Diane Whitmore Schanzenbach
IPR Director and economist

New fellows (from left to right): Economist Elisa Jácome, African American Studies scholar Keeanga-Yamahtta Taylor, and political scientist Brian Libgober.

IPR's new fellows (from left to right): Economist Elisa Jácome, African American Studies scholar Keeanga-Yamahtta Taylor, and political scientist Brian Libgober.

Three new fellows joined Northwestern’s Institute for Policy Research (IPR) in September, adding their expertise in critical areas of the Institute’s interdisciplinary social policy research portfolio: Economist Elisa Jácome, political scientist Brian Libgober, and African American Studies scholar Keeanga-Yamahtta Taylor.

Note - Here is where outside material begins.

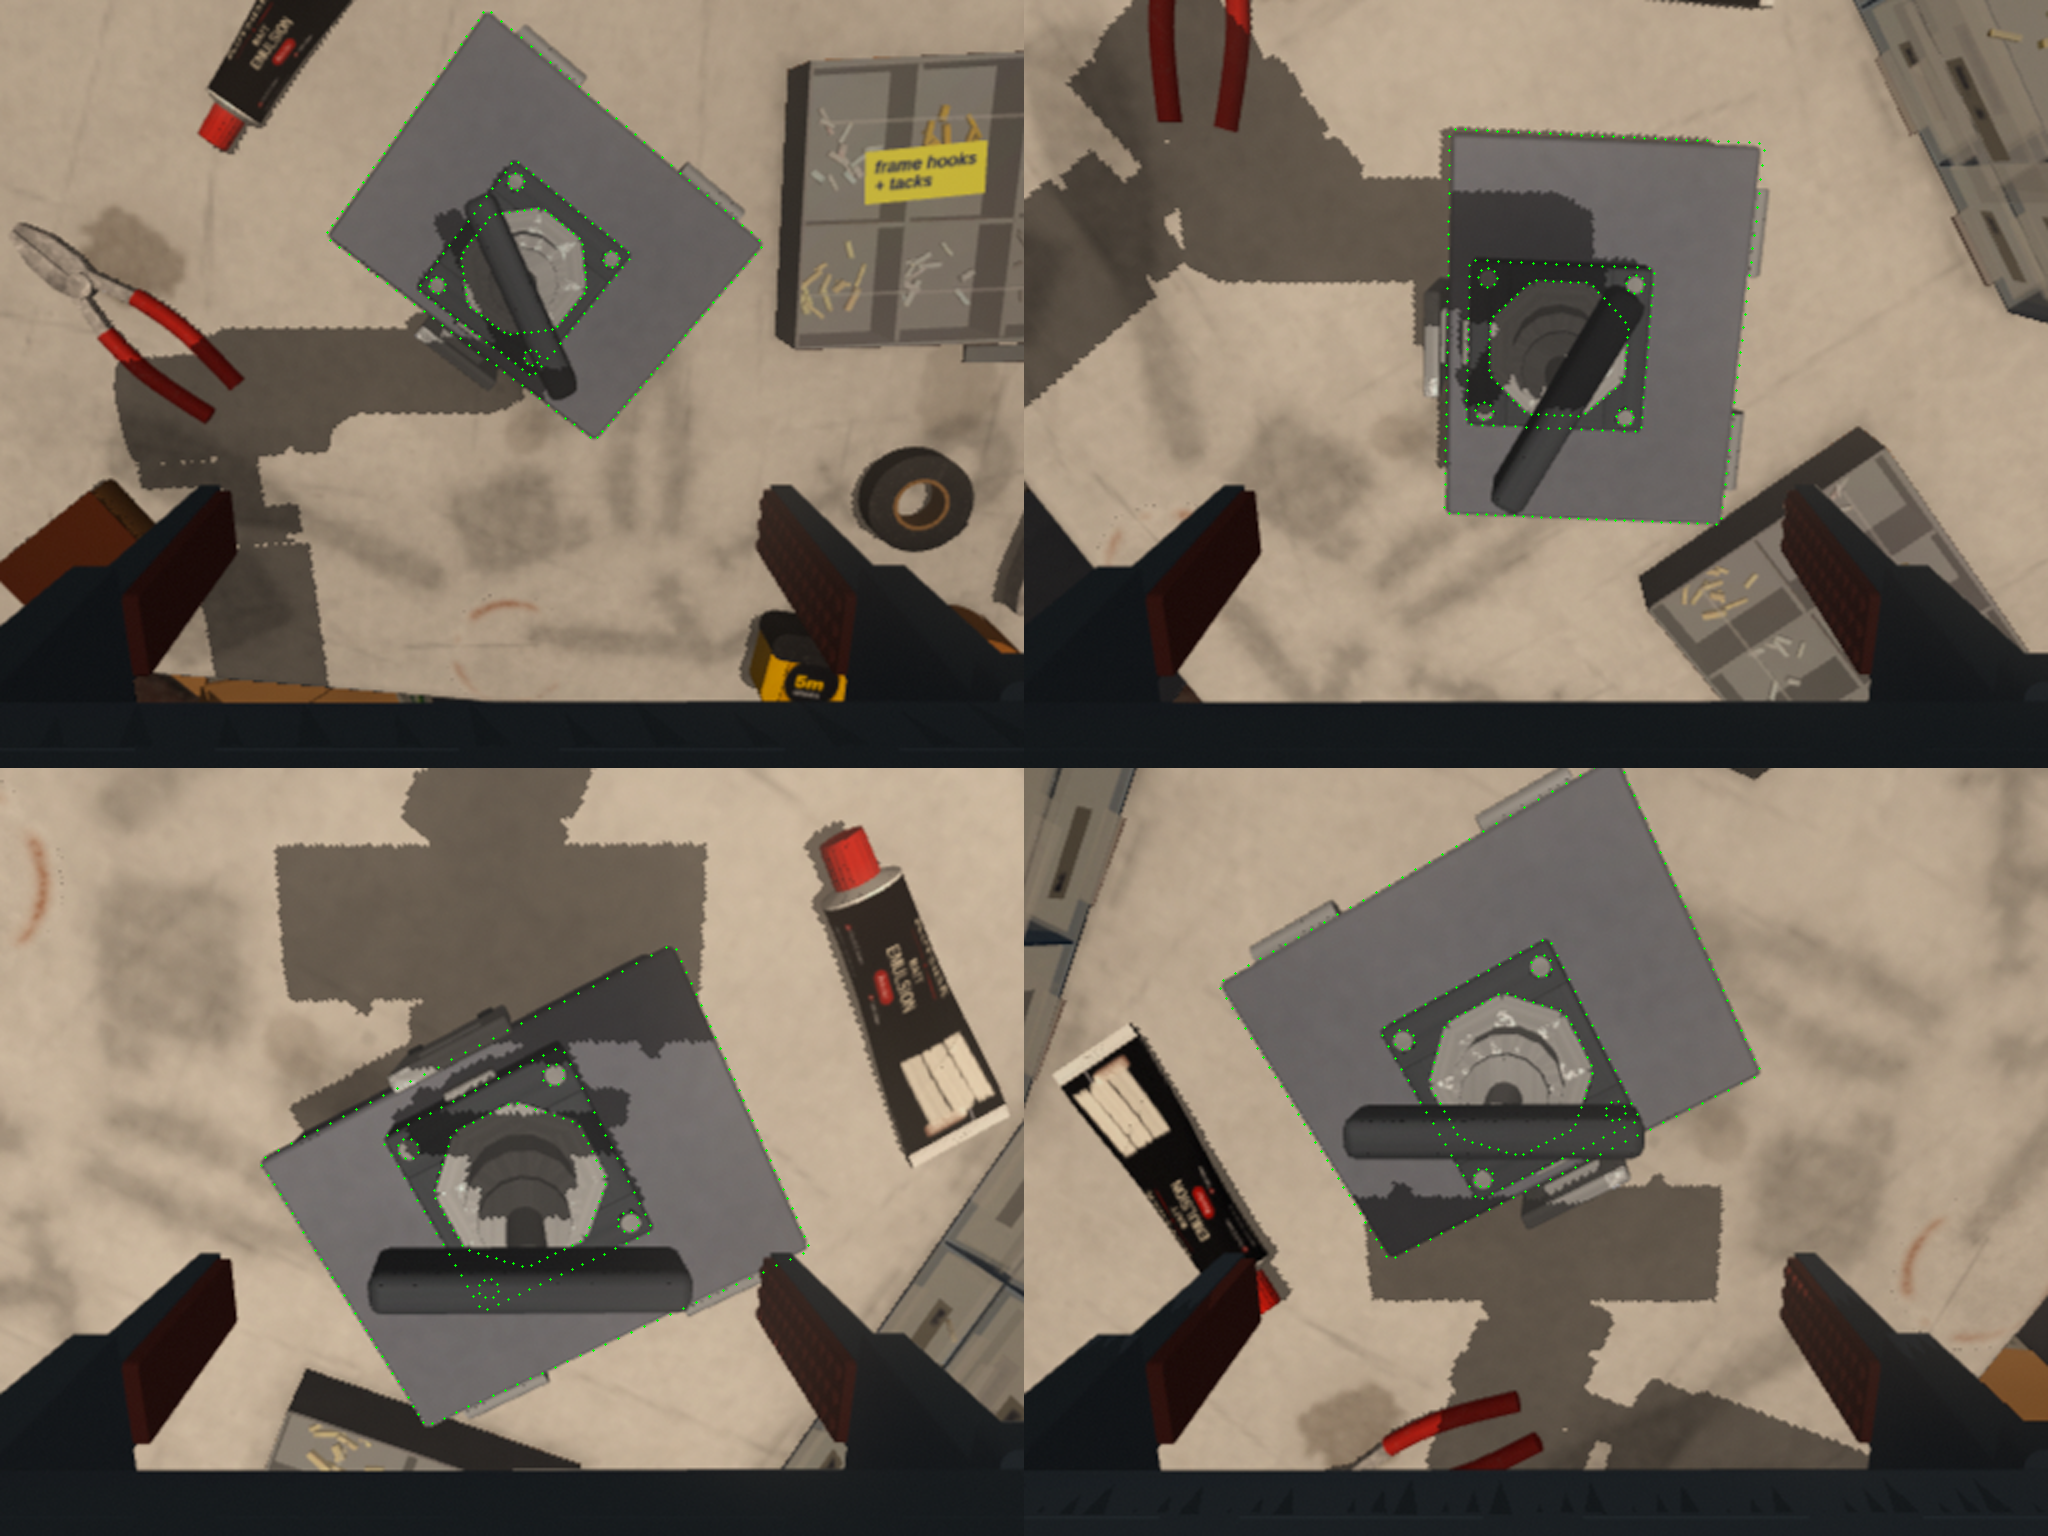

“We are excited to welcome Elisa, Brian, and Keeanga to IPR,” said IPR Director and economist Diane Whitmore Schanzenbach, the Margaret Walker Alexander Professor of Human Development and Social Policy. “Their impressive scholarship aligns with long-standing research themes of our 160-plus faculty, and we look forward to the fresh perspectives they will bring to our interdisciplinary research community.”

IPR also celebrates five of its fellows who were recently promoted with tenure: political scientists Tabitha Bonilla and Chloe Thurston, developmental psychologists Onnie Rogers and Terri Sabol, and economist Hannes Schwandt.

Introducing IPR’s New Fellows for 2022–23

Keeanga-Yamahtta TaylorElisa JácomeBrian Libgober

Confronting Race, Politics, and Class: Keeanga-Yamahtta Taylor

Keeanga-Yamahtta TaylorKeeanga-Yamahtta Taylor, an award-winning scholar and public intellectual, returns to Northwestern where she earned her PhD in 2013, as the Leon Forrest Professor of African American Studies. She examines racism, inequality, Black politics, radical politics, and social movements in the United States, both in historical and contemporary contexts.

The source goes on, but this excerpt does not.